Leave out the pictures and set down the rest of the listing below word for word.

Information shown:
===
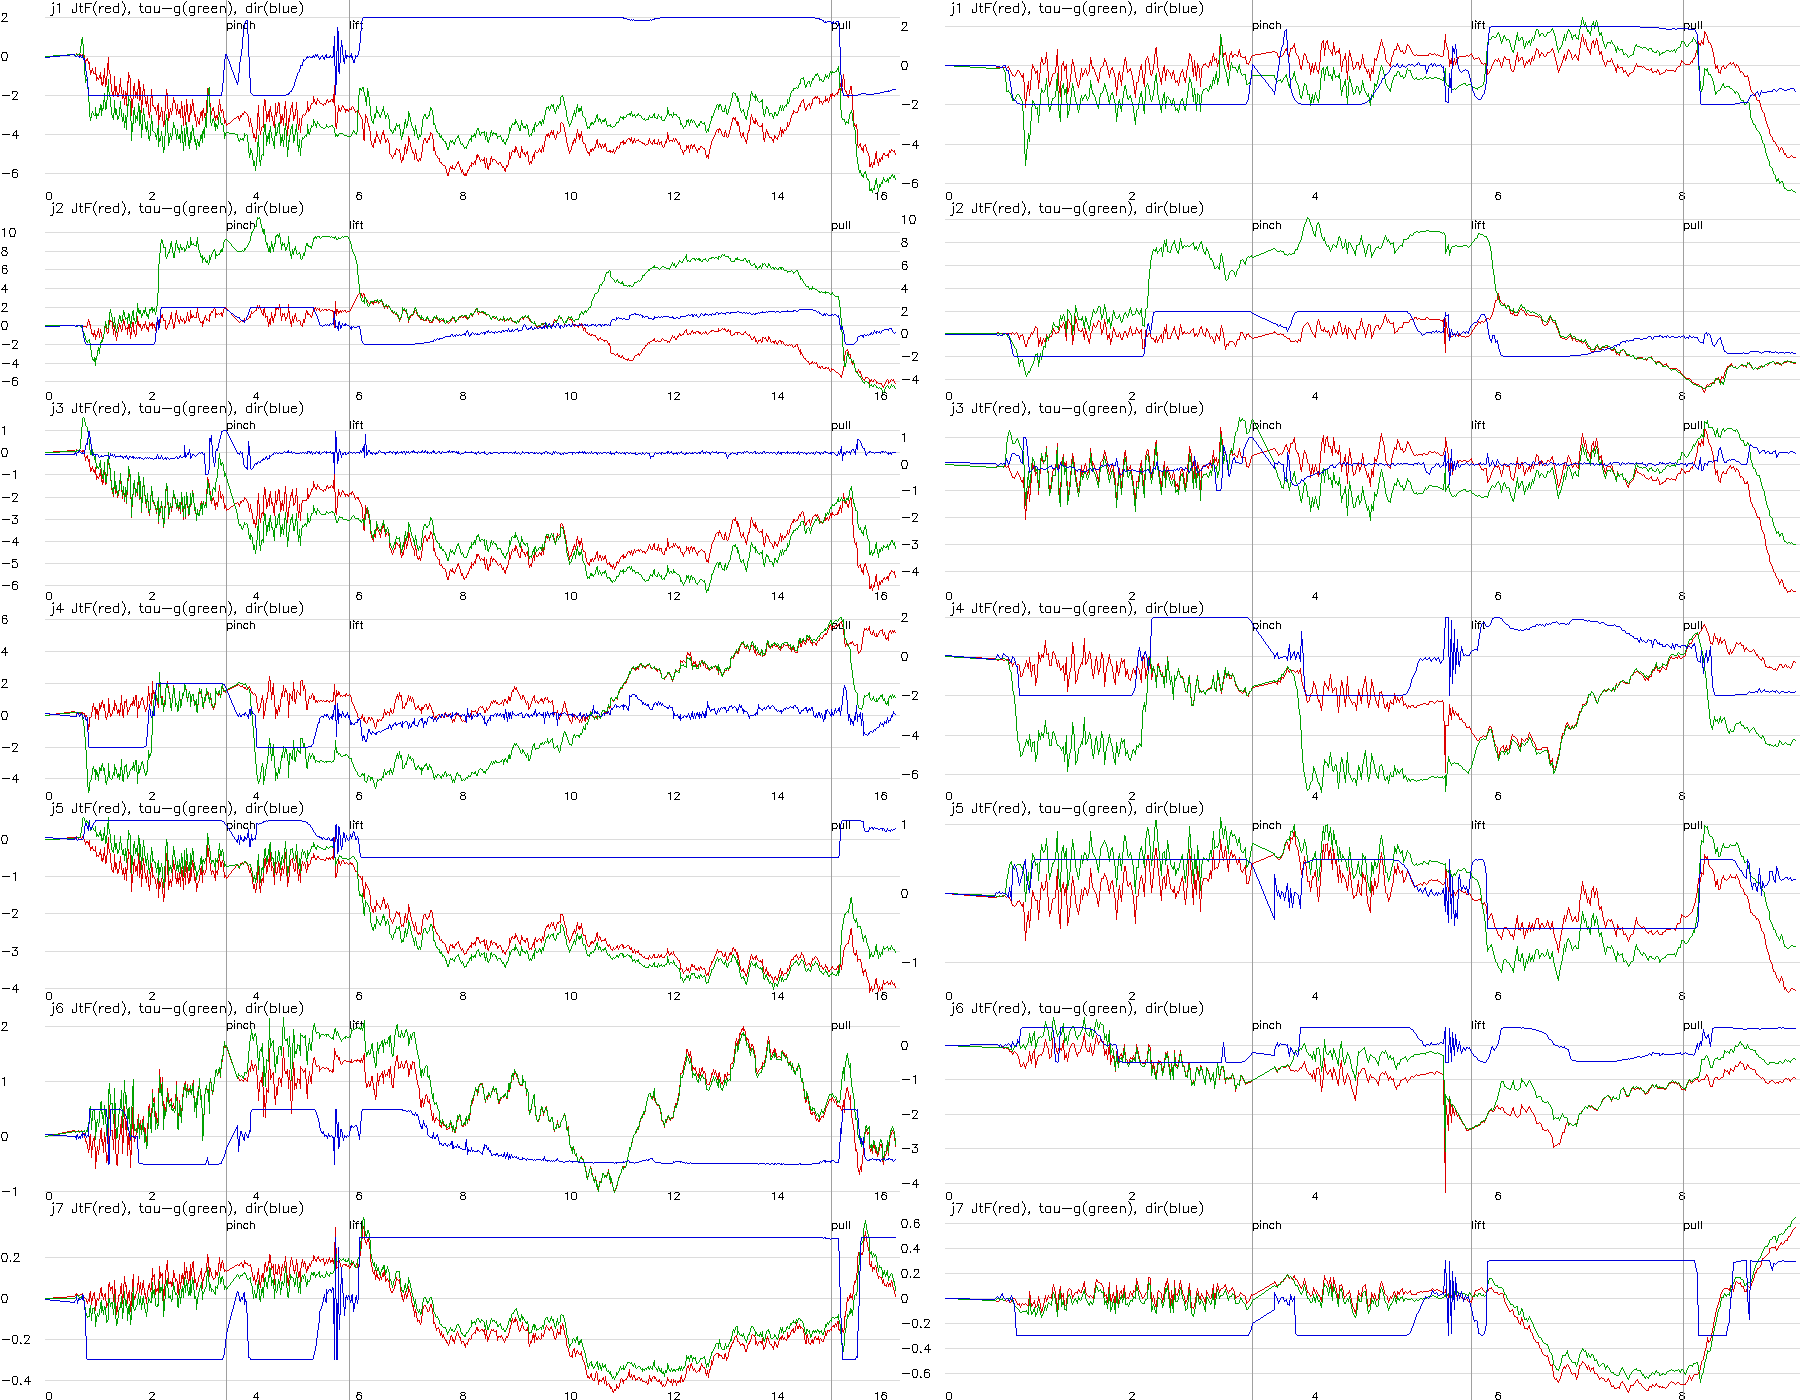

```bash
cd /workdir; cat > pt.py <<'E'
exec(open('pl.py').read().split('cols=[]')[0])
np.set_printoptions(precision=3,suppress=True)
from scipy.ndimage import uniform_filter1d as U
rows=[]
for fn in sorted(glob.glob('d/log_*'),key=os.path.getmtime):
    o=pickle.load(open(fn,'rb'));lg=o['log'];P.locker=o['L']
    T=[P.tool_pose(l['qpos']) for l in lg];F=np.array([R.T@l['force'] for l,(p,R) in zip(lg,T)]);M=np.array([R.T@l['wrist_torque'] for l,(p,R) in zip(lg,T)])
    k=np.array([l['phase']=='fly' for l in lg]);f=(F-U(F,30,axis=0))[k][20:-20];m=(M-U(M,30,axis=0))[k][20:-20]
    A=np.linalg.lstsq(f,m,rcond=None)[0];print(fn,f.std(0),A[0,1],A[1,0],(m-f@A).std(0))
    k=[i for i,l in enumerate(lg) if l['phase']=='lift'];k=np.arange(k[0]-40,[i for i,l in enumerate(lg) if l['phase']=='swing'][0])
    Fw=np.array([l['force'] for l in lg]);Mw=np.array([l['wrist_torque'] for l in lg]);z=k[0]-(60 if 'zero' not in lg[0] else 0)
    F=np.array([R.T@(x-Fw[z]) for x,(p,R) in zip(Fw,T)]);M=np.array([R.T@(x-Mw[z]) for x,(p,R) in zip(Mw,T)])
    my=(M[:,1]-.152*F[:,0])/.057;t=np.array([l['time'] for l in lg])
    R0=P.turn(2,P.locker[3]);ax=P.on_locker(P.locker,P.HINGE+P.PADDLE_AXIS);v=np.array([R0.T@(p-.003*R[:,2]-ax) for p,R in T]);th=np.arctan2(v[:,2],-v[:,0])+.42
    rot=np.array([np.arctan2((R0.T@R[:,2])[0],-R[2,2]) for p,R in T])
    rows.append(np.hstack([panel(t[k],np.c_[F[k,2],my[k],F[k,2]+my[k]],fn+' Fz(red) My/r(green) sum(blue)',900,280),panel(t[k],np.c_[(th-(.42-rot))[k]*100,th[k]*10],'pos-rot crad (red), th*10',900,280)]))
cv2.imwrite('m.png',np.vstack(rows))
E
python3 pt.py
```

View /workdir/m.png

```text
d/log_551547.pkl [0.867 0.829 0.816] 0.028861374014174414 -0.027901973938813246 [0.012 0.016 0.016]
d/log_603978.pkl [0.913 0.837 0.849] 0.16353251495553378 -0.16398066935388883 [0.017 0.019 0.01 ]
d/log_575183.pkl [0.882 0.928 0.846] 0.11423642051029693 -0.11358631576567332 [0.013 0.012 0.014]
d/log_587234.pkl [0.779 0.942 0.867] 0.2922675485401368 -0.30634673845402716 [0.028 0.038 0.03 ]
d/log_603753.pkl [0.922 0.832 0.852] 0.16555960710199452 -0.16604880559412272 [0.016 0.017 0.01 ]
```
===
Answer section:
```bash
cd /workdir; cat > pt.py <<'E'
exec(open('pl.py').read().split('cols=[]')[0])
np.set_printoptions(precision=3,suppress=True)
from scipy.ndimage import uniform_filter1d as U
rows=[]
for fn in sorted(glob.glob('d/log_*'),key=os.path.getmtime):
    o=pickle.load(open(fn,'rb'));lg=o['log'];P.locker=o['L']
    T=[P.tool_pose(l['qpos']) for l in lg];F=np.array([R.T@l['force'] for l,(p,R) in zip(lg,T)]);M=np.array([R.T@l['wrist_torque'] for l,(p,R) in zip(lg,T)])
    k=np.array([l['phase']=='fly' for l in lg]);f=(F-U(F,30,axis=0))[k][20:-20];m=(M-U(M,30,axis=0))[k][20:-20]
    A=np.linalg.lstsq(f,m,rcond=None)[0];print(fn,f.std(0),A[0,1],A[1,0],(m-f@A).std(0))
    k=[i for i,l in enumerate(lg) if l['phase']=='lift'];k=np.arange(k[0]-40,[i for i,l in enumerate(lg) if l['phase']=='swing'][0])
    Fw=np.array([l['force'] for l in lg]);Mw=np.array([l['wrist_torque'] for l in lg]);z=k[0]-(60 if 'zero' not in lg[0] else 0)
    F=np.array([R.T@(x-Fw[z]) for x,(p,R) in zip(Fw,T)]);M=np.array([R.T@(x-Mw[z]) for x,(p,R) in zip(Mw,T)])
    my=(M[:,1]-.152*F[:,0])/.057;t=np.array([l['time'] for l in lg])
    R0=P.turn(2,P.locker[3]);ax=P.on_locker(P.locker,P.HINGE+P.PADDLE_AXIS);v=np.array([R0.T@(p-.003*R[:,2]-ax) for p,R in T]);th=np.arctan2(v[:,2],-v[:,0])+.42
    rot=np.array([np.arctan2((R0.T@R[:,2])[0],-R[2,2]) for p,R in T])
    rows.append(np.hstack([panel(t[k],np.c_[F[k,2],my[k],F[k,2]+my[k]],fn+' Fz(red) My/r(green) sum(blue)',900,280),panel(t[k],np.c_[(th-(.42-rot))[k]*100,th[k]*10],'pos-rot crad (red), th*10',900,280)]))
cv2.imwrite('m.png',np.vstack(rows))
E
python3 pt.py
```

View /workdir/m.png

```text
d/log_551547.pkl [0.867 0.829 0.816] 0.028861374014174414 -0.027901973938813246 [0.012 0.016 0.016]
d/log_603978.pkl [0.913 0.837 0.849] 0.16353251495553378 -0.16398066935388883 [0.017 0.019 0.01 ]
d/log_575183.pkl [0.882 0.928 0.846] 0.11423642051029693 -0.11358631576567332 [0.013 0.012 0.014]
d/log_587234.pkl [0.779 0.942 0.867] 0.2922675485401368 -0.30634673845402716 [0.028 0.038 0.03 ]
d/log_603753.pkl [0.922 0.832 0.852] 0.16555960710199452 -0.16604880559412272 [0.016 0.017 0.01 ]
```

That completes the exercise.